I received Prunella's first email on 1 March 0f this year, which read as follows:

"In 2005 I saw a giant salamander or newt walking along a path in Redwood Park in Arcata, California. It was reddish brown mottled and was 4-5 feet long, it was huge. I had a 10 year old boy with autism that is nonverbal and my cell phone didn't have a camera. It had just rained and was early in the morning. The creature was walking slowly and was all the way off the ground it didn't have a flat head like those other giant salamanders. It really looked more like a newt but all the newts I saw when I googled were so small. I just have no clue what this was and I have always wondered about it. I was so close to it I could have touched it so there is no mistaking what I saw. I just wish I had my iPhone then. There must be more people that have seen it but have no way of reporting things like this. I just hope they are really discovered and then protected."

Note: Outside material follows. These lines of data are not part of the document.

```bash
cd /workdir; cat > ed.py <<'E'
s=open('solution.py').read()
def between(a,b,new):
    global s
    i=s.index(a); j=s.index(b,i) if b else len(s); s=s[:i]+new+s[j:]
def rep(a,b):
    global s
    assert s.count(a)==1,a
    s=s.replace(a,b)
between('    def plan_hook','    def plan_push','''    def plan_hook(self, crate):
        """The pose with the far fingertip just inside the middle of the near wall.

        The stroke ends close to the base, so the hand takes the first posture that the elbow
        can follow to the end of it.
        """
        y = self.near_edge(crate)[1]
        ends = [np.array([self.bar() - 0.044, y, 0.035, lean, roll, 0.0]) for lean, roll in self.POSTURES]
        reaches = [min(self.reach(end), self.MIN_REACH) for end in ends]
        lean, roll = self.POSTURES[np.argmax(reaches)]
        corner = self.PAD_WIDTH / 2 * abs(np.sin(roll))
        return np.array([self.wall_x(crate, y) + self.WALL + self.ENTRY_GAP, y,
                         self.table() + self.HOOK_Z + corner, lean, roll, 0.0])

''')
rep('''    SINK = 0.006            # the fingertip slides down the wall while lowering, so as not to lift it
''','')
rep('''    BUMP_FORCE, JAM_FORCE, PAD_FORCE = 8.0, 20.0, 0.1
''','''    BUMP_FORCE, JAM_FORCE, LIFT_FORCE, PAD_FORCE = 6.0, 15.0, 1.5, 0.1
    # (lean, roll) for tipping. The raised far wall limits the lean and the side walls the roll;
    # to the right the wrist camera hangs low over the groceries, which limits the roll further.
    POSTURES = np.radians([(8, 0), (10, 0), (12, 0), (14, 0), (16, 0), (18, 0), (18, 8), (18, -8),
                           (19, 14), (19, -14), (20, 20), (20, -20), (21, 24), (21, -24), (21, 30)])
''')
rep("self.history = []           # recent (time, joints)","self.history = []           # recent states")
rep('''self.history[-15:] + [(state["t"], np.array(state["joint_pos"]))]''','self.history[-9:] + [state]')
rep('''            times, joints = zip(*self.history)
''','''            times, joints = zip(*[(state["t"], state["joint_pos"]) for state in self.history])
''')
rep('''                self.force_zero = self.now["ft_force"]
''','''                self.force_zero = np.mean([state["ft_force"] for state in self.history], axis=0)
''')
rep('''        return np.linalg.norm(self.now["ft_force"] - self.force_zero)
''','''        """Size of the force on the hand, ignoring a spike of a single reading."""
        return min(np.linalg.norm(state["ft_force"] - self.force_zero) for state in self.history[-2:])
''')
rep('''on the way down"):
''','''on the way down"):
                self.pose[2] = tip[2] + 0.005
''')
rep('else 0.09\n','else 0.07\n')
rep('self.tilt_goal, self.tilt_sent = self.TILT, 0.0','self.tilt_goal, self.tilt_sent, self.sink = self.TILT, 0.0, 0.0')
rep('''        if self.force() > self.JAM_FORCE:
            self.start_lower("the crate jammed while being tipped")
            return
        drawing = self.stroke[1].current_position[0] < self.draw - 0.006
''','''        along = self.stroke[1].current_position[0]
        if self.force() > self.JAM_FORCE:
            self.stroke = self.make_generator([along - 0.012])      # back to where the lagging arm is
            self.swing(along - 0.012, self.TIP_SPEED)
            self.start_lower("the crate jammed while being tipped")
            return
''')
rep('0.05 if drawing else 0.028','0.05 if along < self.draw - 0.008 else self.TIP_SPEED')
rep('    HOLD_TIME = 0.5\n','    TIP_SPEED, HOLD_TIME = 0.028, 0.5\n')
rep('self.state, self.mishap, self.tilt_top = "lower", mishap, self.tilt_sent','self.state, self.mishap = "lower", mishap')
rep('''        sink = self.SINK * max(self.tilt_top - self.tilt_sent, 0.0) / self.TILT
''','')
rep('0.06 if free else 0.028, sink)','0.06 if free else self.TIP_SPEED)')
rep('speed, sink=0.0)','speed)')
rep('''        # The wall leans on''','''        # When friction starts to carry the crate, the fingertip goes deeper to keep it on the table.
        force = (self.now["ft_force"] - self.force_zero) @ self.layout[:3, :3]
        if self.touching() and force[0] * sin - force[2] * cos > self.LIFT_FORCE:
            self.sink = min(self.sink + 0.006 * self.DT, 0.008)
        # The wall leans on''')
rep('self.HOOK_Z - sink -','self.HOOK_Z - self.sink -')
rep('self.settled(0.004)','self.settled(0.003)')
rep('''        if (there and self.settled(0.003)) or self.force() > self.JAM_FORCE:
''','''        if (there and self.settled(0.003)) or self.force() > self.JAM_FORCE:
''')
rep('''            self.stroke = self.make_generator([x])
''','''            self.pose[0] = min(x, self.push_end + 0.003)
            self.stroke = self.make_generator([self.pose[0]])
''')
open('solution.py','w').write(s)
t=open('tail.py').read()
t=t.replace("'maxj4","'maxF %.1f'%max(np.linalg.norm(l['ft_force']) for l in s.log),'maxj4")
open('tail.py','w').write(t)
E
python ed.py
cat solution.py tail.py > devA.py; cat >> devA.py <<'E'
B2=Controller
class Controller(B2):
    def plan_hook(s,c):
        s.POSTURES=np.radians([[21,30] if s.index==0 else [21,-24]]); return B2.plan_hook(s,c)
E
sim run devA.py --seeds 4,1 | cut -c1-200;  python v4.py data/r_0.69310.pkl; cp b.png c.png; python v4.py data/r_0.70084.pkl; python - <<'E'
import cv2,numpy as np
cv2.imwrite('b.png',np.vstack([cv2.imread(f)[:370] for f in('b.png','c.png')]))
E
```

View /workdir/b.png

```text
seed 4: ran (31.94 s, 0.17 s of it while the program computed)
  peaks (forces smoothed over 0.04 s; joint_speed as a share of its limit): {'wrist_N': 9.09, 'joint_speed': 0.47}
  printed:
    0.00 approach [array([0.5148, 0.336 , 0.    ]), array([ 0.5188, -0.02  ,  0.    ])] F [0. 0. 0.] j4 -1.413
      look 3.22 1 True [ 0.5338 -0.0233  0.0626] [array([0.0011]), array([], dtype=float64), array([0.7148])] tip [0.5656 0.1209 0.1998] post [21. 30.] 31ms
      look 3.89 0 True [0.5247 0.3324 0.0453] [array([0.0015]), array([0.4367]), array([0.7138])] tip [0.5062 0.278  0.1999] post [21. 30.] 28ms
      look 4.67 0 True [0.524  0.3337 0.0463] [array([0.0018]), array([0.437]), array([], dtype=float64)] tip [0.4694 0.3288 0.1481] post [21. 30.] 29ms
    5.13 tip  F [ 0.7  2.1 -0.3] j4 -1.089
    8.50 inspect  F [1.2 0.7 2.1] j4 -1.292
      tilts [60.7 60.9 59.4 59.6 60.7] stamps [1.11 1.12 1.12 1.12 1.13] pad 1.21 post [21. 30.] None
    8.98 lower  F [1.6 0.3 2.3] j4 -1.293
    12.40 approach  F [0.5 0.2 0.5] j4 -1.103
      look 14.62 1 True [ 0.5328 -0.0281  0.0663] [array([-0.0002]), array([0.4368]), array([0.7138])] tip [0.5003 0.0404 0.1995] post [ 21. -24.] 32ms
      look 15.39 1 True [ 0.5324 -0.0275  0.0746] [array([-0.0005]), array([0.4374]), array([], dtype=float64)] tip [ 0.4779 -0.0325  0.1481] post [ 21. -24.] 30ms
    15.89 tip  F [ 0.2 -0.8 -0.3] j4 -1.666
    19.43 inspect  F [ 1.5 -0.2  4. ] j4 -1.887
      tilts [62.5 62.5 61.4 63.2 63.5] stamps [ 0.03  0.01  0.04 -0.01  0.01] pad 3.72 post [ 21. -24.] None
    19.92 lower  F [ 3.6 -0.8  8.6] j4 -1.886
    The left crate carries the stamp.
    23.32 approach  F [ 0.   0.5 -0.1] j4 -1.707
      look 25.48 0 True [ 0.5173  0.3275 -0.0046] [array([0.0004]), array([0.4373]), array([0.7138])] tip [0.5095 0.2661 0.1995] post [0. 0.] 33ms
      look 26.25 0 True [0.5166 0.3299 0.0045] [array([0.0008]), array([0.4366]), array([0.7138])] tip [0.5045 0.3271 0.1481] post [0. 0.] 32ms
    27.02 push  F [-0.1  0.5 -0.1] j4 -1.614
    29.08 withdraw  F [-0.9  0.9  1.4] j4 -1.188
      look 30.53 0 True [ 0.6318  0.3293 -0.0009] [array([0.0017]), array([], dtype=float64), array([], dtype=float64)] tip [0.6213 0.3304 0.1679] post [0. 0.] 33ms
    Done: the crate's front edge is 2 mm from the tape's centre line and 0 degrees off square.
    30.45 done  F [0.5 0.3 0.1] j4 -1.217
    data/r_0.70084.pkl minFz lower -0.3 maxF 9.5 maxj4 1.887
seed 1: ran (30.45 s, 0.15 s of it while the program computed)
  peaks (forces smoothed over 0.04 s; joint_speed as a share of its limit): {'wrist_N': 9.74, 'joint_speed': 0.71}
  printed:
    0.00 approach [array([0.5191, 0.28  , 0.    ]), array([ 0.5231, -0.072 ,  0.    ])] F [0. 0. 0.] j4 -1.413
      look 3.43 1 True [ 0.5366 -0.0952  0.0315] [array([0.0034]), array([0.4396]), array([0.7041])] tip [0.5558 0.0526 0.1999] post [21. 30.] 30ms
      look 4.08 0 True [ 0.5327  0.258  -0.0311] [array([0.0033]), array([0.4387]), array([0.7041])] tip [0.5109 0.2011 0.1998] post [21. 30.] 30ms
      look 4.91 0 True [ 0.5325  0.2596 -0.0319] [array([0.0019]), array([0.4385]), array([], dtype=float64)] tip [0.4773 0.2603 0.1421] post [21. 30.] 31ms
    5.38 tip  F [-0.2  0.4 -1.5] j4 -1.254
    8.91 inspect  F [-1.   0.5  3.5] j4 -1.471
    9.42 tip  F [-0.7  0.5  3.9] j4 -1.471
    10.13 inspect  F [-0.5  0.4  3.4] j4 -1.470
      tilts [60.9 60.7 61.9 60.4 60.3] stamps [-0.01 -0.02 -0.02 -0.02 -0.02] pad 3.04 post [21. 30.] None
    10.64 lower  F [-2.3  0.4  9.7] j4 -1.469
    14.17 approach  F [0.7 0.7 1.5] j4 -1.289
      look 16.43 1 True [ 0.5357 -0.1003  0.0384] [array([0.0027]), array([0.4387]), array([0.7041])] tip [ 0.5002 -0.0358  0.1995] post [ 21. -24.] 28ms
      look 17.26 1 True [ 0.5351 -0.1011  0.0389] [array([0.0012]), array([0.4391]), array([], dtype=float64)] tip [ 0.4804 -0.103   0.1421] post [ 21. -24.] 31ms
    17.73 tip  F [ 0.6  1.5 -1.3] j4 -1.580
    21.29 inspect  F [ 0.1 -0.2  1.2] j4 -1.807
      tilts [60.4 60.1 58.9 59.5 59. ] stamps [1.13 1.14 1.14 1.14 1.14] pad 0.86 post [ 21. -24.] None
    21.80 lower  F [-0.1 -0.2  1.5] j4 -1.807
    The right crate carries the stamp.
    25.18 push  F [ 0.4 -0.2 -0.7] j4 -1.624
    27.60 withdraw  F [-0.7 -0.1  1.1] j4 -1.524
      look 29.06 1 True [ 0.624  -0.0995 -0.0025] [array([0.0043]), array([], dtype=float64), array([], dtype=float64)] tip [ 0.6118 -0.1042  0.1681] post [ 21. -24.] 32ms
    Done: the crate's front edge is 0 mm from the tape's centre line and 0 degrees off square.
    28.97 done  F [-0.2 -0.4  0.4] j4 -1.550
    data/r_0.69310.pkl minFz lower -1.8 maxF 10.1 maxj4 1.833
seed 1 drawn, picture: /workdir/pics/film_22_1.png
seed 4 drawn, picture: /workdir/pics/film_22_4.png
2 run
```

I swiftly emailed Prunella back, requesting more details concerning this remarkable creature's morphology. I also included two links to videos currently accessible on YouTube – one showing some hellbenders (click here), the other showing a Japanese salamander on land (click here), and I asked her if her mystery beast resembled either of these known species. On 6 March, I received her second email:

"Thank you for replying back! I watched the videos that you sent and the salamander I saw was so much bigger than the hellbenders and it looked different. It didn't have that weird ruffled skin and it walked off the ground. The colors that it had looked similar to this [she enclosed a photograph of a Californian coastal giant salamander Dicamptodon tenebrosus, see below] but not exactly the same."

The photograph that Prunella enclosed with her first of two emails sent to me on 6 March 2015, and which she'd accessed here on the Fieldherpforum website (© Mike Rochford/Fieldherpforum.com)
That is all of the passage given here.